Genre: Comedy, Drama, Romance, Science Fiction/Fantasy and Thriller
Running Time: 2 hrs. 7 min.
Release Date: July 13, 1990 (Theatrical), December 30th, 2008 (Blu-ray)
MPAA Rating: PG-13
Director: Jerry Zucker
Actors: Patrick Swayze, Demi Moore, Whoopi Goldberg, Tony Goldwyn, Stanley Lawrence
"Even Demi Moore’s frightful haircut can’t hinder the entertainment value of this highly original contemporary classic."
The idea of a good ghost romantically haunting his true love is infinitely more fascinating than the questionable execution in Jerry Zucker’s Academy Award-winning film Ghost. However, with plenty of comedy from a scene-stealing Whoopi Goldberg, enchanting moments of passion and the always appealing revenge theme, this clever drama is definitely worth the time, even if the special effects are noticeably dated and the suspension of disbelief isn’t always sustained.

Sam Wheat (Patrick Swayze) and the love of his life Molly (Demi Moore) are enjoying moving into an enormous new home where she can house her exhibit-worthy sculptures and he can relax in his sore-thumb armchair. But just as they’re getting comfortable, Sam is killed in an alley on the way home from a New York play. Molly is mortified and stricken with grief – but Sam’s ghost isn’t about to let her go.

Stuck in a form of purgatory in which he can still see the living, Sam sets out to solve his own murder while protecting Molly from the evils of the crafty money-laundering scheme that brought about his demise. While his best friend Carl Bruner (Tony Goldwyn) is mixed up in the crime, Sam desperately tries to enlist the help of spiritual adviser Oda Mae Brown (Whoopi Goldberg) for human communication – a skeptical scam artist who seems to be the only one (with “the gift”) who can actually hear him.

Although Ghost quickly distracts us with lovey-dovey banter and the unforgettably famous, oft-parodied clay-sculpting love scene (which is so erotically charged that the PG-13 rating can’t suppress the XXX vibe), there’s a morose preoccupation with death and plenty of foreshadowing to alert us of the events to follow.
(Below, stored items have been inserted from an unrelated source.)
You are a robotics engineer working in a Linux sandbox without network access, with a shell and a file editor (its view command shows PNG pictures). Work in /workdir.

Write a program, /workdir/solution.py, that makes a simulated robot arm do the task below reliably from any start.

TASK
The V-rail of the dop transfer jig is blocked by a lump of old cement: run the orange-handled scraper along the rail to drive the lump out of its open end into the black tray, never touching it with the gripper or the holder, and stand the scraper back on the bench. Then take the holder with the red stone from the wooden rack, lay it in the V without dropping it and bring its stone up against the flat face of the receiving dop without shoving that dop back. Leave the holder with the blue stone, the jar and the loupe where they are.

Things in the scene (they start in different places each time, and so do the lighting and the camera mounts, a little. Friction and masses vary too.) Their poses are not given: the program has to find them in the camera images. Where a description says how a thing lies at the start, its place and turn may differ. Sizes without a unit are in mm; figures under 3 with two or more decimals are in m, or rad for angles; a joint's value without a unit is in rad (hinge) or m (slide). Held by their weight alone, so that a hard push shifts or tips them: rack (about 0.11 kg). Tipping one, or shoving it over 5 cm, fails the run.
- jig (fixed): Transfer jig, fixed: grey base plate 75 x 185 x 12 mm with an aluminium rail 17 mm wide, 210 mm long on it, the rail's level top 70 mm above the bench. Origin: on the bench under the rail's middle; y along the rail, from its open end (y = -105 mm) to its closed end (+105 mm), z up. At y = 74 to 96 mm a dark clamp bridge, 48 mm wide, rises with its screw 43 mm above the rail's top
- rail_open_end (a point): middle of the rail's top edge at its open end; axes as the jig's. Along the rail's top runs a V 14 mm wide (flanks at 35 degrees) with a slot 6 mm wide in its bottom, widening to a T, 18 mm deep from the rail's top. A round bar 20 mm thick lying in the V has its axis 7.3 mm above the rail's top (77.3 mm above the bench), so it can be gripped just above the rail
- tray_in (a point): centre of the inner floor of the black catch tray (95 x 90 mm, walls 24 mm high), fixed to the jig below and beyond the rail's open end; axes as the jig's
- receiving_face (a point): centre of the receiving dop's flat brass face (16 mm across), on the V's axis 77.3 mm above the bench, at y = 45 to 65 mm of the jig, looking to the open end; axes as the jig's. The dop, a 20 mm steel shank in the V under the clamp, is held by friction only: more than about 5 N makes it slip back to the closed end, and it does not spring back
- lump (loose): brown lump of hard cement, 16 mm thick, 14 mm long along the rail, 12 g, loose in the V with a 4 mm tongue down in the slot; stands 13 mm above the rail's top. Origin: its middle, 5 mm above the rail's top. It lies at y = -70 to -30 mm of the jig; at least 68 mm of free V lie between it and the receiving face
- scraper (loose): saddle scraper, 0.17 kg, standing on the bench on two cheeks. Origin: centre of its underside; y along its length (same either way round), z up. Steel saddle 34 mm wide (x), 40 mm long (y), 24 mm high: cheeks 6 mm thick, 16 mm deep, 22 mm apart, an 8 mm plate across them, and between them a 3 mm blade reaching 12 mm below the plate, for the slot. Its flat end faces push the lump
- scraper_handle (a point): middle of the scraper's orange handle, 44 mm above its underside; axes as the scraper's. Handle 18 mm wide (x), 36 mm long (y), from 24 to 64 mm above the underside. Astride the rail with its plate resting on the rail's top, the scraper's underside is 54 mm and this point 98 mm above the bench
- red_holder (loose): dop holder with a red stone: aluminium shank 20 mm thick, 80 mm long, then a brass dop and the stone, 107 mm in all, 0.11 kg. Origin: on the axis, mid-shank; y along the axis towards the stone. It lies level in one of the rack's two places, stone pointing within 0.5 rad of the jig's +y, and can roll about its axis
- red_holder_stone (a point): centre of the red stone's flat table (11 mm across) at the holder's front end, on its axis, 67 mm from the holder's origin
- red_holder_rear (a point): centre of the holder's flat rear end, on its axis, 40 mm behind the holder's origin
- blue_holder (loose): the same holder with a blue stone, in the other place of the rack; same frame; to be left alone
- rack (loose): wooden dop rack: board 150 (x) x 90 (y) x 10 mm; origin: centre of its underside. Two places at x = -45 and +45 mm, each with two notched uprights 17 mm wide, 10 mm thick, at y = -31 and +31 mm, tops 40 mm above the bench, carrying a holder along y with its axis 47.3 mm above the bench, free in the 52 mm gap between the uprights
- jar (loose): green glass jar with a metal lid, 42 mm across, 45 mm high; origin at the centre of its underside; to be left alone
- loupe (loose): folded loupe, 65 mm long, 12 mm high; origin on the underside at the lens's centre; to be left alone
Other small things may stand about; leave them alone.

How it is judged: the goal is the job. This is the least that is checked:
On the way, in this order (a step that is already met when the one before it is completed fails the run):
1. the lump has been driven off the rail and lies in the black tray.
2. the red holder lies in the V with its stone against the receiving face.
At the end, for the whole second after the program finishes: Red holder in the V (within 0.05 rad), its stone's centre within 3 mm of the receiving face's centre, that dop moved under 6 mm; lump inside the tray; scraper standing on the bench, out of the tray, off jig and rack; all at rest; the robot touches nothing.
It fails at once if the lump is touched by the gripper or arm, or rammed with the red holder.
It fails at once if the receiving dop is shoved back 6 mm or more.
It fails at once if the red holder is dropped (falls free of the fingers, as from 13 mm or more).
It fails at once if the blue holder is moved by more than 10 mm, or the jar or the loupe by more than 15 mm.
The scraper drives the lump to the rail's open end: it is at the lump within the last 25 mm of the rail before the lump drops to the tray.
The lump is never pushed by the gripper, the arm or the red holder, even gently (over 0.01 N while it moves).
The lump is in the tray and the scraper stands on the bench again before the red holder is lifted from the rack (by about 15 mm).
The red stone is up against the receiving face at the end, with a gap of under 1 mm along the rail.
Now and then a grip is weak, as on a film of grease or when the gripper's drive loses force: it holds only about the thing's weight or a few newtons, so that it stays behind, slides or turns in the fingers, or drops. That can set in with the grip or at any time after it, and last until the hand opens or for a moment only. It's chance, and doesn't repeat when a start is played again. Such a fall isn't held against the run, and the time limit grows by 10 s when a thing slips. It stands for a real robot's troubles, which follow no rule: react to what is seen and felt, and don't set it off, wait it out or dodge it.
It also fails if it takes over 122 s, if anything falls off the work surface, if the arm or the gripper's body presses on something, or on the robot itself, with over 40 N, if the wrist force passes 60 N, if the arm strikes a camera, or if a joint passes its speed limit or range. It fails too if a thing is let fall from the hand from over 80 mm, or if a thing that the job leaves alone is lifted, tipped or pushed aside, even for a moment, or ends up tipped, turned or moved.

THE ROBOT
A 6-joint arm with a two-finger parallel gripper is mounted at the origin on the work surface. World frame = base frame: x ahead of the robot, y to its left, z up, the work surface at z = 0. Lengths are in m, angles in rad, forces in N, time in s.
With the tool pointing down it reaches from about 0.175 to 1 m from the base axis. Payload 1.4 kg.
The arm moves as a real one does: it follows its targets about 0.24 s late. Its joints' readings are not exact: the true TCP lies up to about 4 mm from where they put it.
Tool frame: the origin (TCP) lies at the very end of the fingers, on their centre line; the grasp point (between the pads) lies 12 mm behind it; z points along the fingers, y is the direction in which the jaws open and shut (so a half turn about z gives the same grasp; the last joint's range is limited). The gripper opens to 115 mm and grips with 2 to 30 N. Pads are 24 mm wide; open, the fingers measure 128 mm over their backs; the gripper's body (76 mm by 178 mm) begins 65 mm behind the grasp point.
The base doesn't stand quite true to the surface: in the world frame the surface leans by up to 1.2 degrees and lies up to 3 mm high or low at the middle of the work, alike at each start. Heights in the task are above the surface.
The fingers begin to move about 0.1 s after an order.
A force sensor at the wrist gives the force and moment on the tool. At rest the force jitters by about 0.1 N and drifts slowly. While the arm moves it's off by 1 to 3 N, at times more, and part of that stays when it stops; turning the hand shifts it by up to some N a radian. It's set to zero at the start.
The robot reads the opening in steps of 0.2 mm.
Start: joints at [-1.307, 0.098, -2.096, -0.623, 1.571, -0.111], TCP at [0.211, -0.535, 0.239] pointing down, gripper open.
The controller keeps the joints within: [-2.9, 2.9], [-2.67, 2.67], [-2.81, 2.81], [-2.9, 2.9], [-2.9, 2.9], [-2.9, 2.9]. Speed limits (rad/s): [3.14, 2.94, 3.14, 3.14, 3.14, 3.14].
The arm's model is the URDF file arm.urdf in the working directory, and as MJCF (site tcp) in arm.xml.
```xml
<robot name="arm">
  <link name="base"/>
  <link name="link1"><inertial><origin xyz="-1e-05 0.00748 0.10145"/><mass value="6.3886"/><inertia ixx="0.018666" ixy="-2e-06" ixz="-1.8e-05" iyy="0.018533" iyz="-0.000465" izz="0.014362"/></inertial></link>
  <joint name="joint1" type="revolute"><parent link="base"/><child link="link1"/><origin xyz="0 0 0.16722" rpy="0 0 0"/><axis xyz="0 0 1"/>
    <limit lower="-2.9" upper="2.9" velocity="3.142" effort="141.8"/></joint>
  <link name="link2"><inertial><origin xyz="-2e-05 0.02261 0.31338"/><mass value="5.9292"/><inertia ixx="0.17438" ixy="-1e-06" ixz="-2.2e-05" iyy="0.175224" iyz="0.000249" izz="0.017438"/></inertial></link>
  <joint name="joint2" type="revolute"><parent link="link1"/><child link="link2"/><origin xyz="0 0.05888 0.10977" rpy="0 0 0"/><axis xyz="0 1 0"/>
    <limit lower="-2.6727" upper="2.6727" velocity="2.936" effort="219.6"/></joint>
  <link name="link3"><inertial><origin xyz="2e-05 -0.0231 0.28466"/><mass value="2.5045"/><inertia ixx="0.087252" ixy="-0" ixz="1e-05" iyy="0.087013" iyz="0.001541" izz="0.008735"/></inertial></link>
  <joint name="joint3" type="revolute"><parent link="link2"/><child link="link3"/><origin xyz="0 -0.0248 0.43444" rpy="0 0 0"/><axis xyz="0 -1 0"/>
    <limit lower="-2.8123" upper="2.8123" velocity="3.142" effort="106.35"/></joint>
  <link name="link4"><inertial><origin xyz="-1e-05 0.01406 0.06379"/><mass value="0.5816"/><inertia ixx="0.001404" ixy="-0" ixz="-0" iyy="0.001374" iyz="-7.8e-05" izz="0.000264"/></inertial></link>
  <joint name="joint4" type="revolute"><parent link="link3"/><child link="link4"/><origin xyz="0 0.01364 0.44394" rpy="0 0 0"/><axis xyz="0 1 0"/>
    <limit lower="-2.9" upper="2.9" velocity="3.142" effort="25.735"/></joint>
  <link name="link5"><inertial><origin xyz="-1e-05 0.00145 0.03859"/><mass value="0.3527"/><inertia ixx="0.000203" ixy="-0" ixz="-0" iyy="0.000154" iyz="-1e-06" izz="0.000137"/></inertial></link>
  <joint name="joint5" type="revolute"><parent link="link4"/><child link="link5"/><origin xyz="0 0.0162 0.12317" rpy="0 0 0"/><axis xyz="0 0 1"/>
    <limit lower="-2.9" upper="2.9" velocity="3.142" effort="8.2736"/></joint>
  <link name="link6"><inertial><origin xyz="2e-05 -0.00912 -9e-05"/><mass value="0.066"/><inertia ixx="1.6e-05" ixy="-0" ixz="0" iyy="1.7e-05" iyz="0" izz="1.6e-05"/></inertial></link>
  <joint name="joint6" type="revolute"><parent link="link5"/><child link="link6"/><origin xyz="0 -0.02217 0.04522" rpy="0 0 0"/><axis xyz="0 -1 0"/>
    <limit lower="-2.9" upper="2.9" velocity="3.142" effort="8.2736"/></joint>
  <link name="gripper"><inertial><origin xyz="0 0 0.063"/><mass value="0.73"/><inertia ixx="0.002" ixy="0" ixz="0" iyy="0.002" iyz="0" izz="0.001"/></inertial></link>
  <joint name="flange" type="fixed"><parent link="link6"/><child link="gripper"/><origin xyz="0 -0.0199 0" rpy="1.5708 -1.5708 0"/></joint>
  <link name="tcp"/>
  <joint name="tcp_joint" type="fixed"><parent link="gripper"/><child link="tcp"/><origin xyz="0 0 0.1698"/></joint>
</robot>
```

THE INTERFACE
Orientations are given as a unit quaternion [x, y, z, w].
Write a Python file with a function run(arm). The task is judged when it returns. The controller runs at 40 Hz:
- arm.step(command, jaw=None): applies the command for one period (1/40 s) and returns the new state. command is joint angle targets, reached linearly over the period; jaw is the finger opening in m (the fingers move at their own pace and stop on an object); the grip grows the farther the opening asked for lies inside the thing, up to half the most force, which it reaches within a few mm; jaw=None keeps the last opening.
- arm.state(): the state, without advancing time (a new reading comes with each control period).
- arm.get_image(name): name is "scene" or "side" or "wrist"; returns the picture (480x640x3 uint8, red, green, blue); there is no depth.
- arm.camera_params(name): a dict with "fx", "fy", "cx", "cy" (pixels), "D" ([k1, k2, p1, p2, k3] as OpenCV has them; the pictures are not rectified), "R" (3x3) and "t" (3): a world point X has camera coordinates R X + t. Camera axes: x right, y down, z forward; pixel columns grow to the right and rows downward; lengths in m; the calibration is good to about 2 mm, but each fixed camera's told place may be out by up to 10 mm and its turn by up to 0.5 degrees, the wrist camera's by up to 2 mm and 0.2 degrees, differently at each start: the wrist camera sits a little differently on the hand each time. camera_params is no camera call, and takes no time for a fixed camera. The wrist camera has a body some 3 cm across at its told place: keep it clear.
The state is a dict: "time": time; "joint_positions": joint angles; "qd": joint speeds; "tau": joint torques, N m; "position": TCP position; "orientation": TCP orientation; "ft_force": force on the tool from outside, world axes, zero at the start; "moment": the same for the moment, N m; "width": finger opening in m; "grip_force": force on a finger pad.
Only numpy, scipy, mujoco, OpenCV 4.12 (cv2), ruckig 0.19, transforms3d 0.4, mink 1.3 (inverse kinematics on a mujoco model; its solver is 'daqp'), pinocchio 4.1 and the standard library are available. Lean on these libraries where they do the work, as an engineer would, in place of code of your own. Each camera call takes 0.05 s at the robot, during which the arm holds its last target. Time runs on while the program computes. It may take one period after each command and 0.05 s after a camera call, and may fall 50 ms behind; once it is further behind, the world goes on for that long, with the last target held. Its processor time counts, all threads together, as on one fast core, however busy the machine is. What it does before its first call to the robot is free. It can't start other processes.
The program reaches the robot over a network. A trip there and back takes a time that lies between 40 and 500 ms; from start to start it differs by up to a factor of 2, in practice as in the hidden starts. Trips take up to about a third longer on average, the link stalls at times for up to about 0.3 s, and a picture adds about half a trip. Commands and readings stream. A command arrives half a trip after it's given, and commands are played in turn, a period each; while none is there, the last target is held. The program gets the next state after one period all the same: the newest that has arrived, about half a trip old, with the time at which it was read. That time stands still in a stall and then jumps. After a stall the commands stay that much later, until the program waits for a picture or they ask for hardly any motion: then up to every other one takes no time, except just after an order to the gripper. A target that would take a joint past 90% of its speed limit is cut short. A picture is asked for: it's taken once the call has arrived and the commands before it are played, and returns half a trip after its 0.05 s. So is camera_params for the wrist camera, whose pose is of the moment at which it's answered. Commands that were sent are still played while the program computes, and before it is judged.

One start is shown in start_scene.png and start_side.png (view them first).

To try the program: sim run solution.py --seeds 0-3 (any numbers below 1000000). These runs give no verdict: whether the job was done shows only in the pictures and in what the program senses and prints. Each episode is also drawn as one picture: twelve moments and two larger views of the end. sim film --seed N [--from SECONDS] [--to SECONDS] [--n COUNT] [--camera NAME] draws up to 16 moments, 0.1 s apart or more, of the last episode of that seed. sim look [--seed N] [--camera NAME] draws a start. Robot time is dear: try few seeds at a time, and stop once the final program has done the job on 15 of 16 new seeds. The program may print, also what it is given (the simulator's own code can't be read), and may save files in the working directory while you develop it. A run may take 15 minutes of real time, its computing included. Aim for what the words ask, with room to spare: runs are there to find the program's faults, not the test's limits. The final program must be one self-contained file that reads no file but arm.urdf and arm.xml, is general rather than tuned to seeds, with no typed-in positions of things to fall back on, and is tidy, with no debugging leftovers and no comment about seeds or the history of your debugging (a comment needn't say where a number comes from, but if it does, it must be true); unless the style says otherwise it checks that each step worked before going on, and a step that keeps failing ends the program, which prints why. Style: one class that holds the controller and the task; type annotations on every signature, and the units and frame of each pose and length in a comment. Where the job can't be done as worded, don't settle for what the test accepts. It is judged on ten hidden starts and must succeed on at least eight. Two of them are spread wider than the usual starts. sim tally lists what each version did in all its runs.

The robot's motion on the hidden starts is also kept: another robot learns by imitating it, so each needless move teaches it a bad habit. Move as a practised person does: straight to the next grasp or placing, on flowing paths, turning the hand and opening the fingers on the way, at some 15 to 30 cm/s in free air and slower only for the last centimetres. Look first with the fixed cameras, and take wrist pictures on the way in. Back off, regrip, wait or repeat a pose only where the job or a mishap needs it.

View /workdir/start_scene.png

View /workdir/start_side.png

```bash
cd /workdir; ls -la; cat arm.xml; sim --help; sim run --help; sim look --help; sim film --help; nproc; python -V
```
Sam’s transition into the world of ghosts isn’t perfect, but it’s cleverly disguised with a partial nightmare/dream sequence and out-of-body experience that doesn’t trample on the suspension of disbelief. Even the conclusion, which leads to more questions than solutions, doesn’t detract from the heartfelt love story at the heart of it all.
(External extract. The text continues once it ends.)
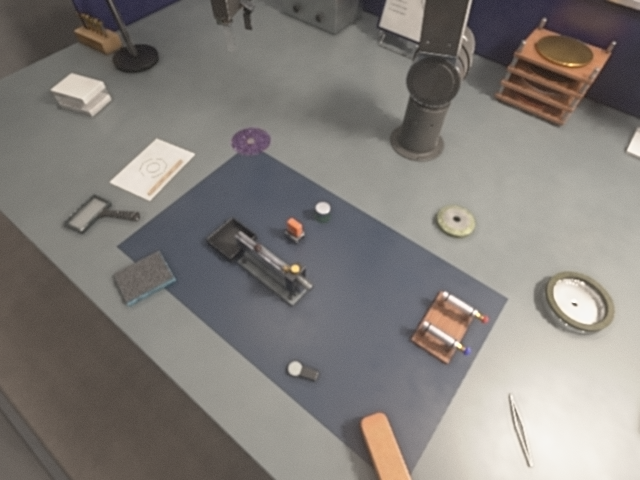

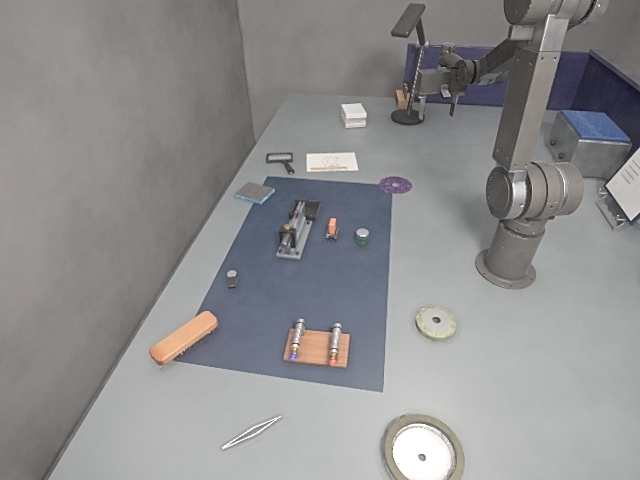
Despite the pushy influences of good and evil, heaven and hell, and the questionable role of pseudo-purgatory, Ghost essentially works. With amusing sequences of learning to be an effective spirit (walking through doors and upsetting cats), hilarious comic-relief from Whoopi Goldberg (who won the Best Supporting Actress Oscar for her part) and convincing romance from the two leads, even Demi Moore’s frightful haircut can’t hinder the entertainment value of this highly original contemporary classic.